The drug, used by millions of men, slowed the increase in the strength of heart contractions by half.

The Johns Hopkins University study, published in Circulation, found the drug acted as a "brake".

However, UK heart experts warned men with heart conditions should talk to their doctor about taking the drug to ensure they use it safely.

Mixing this drug with other heart medicines or taking it if you have angina without advice from a health professional or GP can be dangerous for heart patients
Dr Charmaine Griffiths, British Heart Foundation

Viagra, also known as sildenafil, helps men with erectile dysfunction by making genital blood vessels expand in order to maintain an erection.

The Johns Hopkins team have previously shown Viagra can block the short-term effects of hormonal stress in the heart in mice.

But it had been thought to have little direct effect on the human heart.

Contractions

This study looked at 35 men and women, with an average age of 30 and no previous signs of coronary artery disease.

They were all given an injections of an adrenaline-like chemical called dobutamine, which increases heart rate and pumping strength in the same way as emotional or exercise stress, or heart failure.

They were then randomly assigned to either take 100mg of Viagra or a dummy pill before receiving a second injection. Heart function was measured before and after each jab.

After the first injection of dobutamine, the force of heart contraction increased by 150% in both groups.

In the dummy pill group, the same effect was seen after the second injection.

However, in the group treated with Viagra the increased heartbeat was slowed by 50%, resulting in a smaller increase in blood flow and blood pressure generated by the heart in response to chemical stimulation.

No adverse side effects on the heart were seen.

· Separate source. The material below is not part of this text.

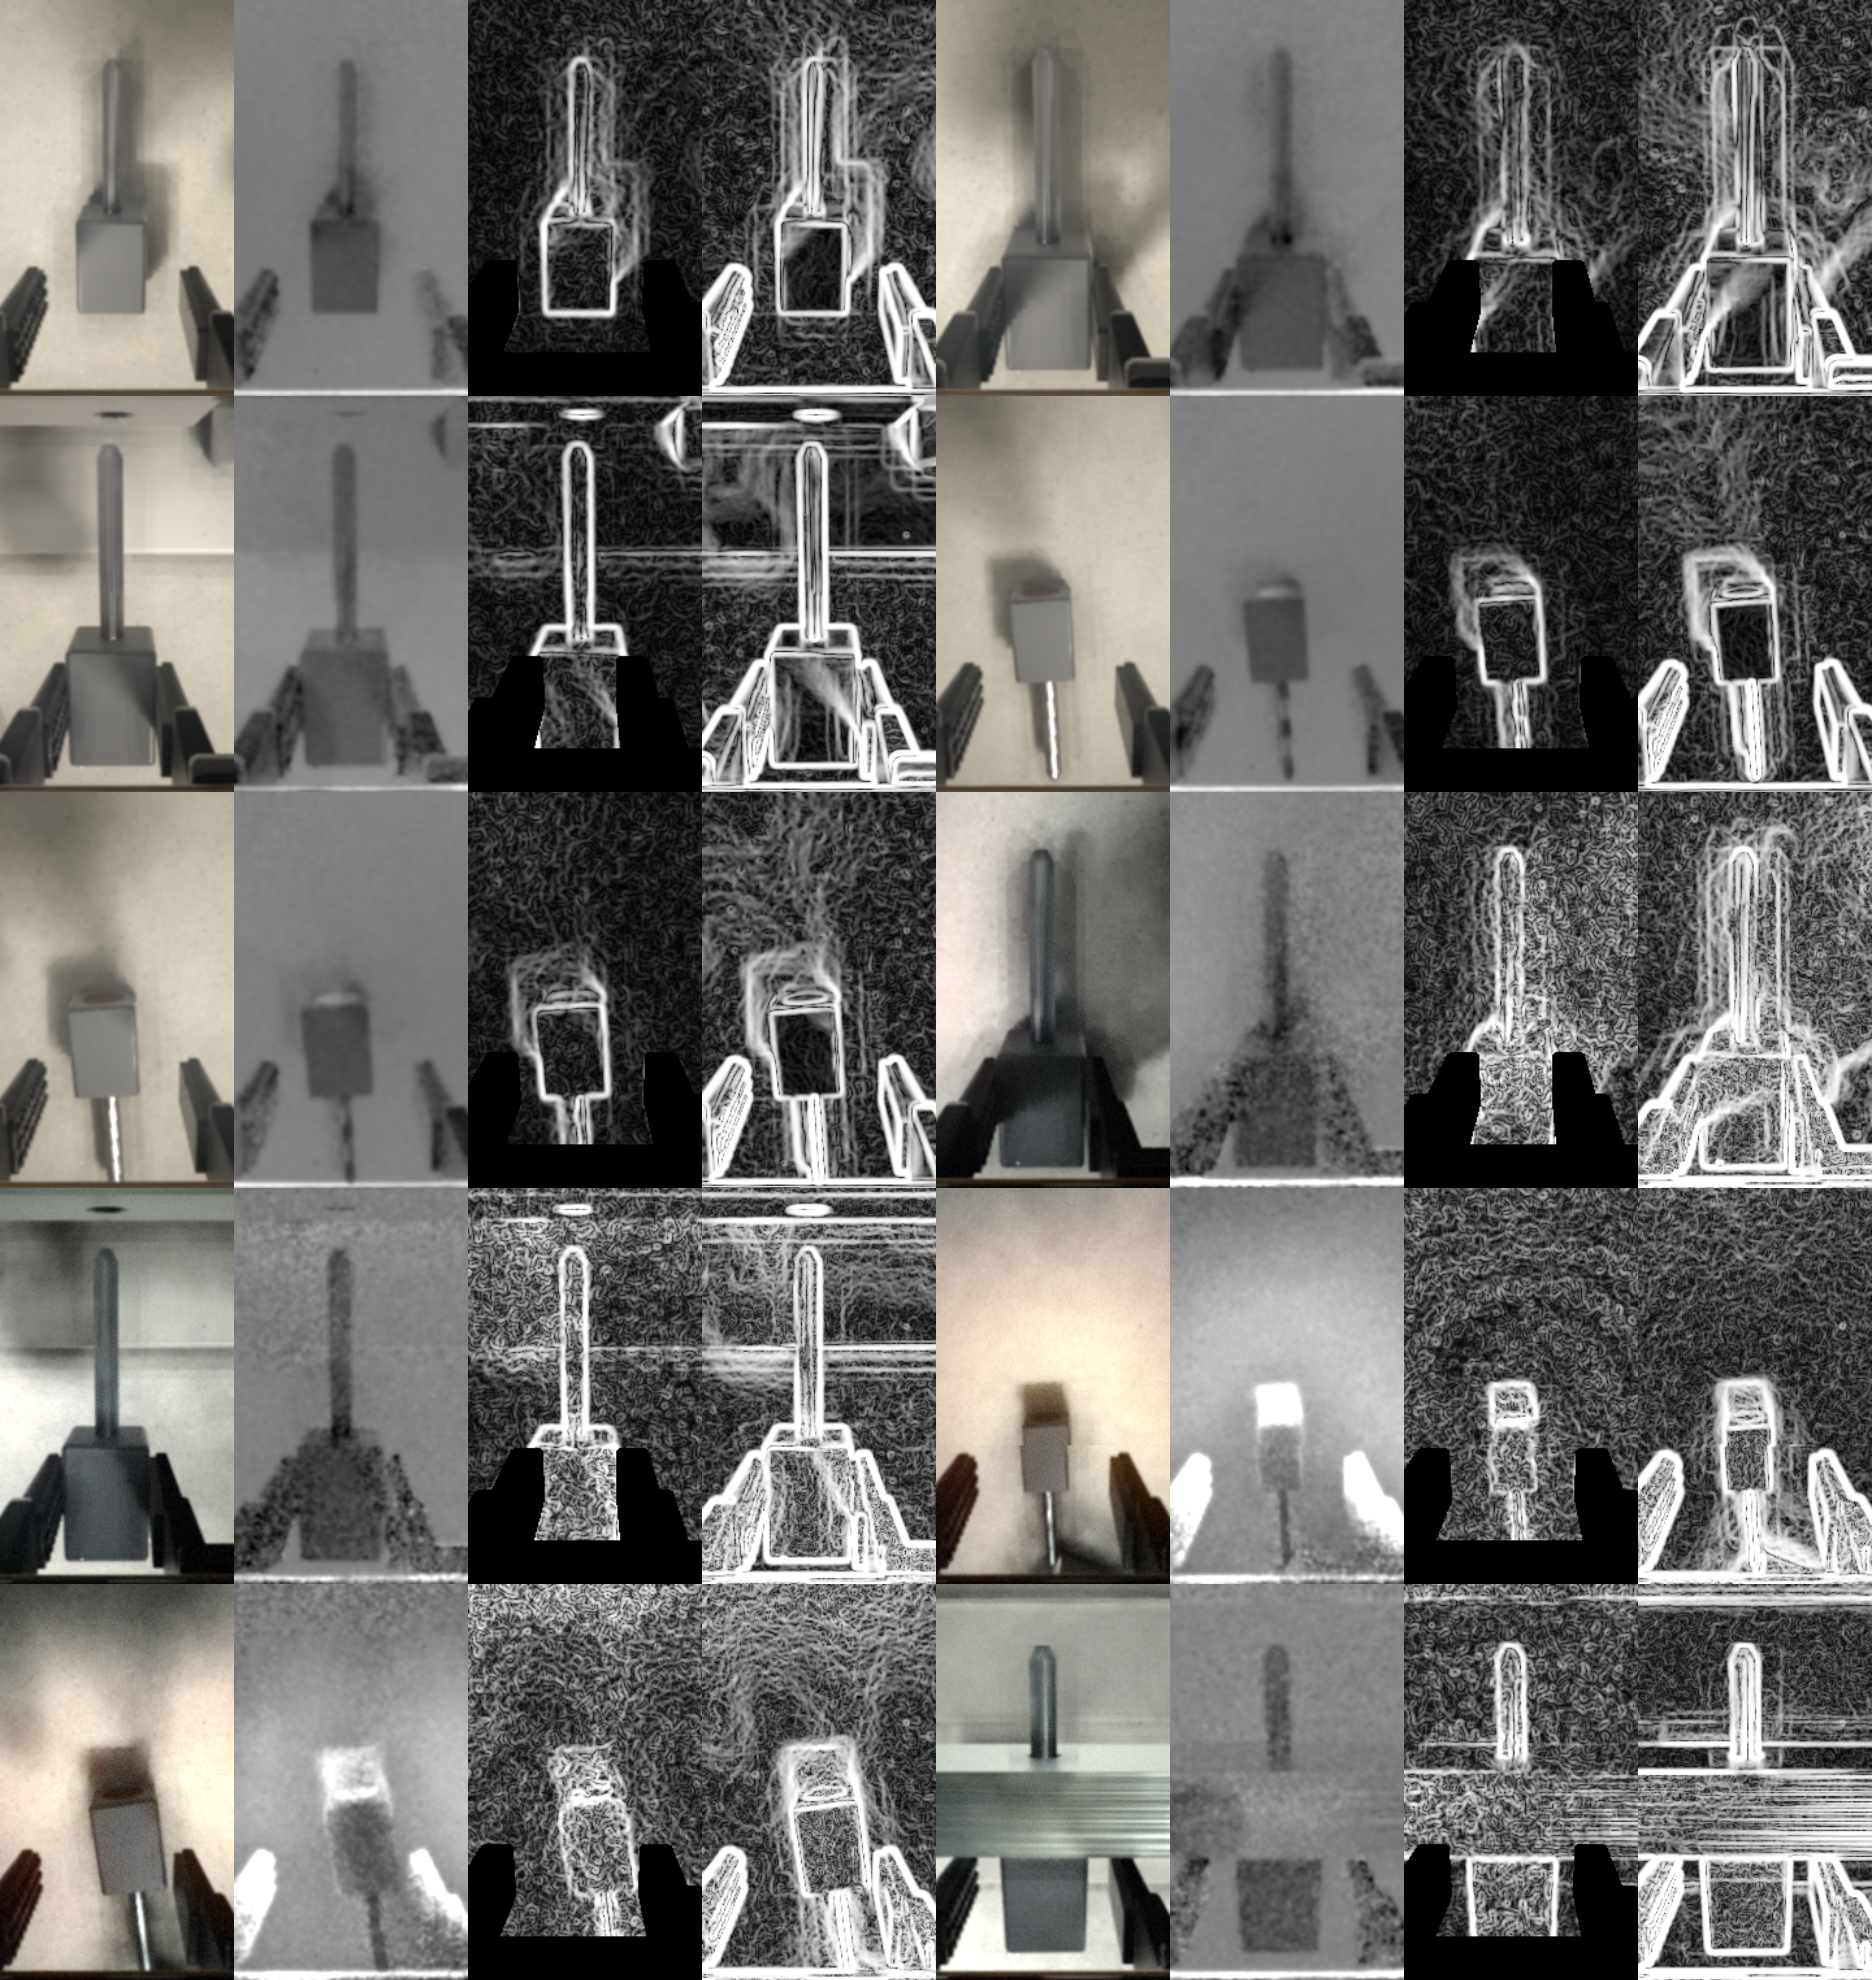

Viagra helps maintain erections by blocking the action of an enzyme which prevents the relaxation of blood vessels in the penis.

The same enzyme, called phosphodiesterase 5 (PDE5A), is also involved in the breakdown of a key molecule, cyclic GMP, which helps control stresses and limit heart enlargement.

Heart warning

Professor David Kass, the cardiologist who led the study, said: "Sildenafil effectively puts a 'brake' on chemical stimulation of the heart."

He added: "Knowing more about the effects of sildenafil on heart function will allow for safer evaluation of its use as a treatment for heart problems.

"Until now, it was widely thought that drugs like sildenafil had no effects on the human heart and that its only purpose was vasodilation in the penis and the lungs."

He said further studies should be carried out to investigate Viagra's immediate and long-term effects on the heart.

Dr Charmaine Griffiths, from the British Heart Foundation, said: "Viagra has been a real advance in treating impotence, which affects nearly half of men between 40 and 70 years old.

"The findings that Viagra affects blood pressure is not surprising - before it was known as a successful treatment for impotence, it was actually being researched for lowering effects on blood pressure."

But she added: "If you have a heart condition you should check with your doctor before taking Viagra.

"Mixing this drug with other heart medicines or taking it if you have angina (heart pain on exercise) without advice from a health professional or GP can be dangerous for heart patients."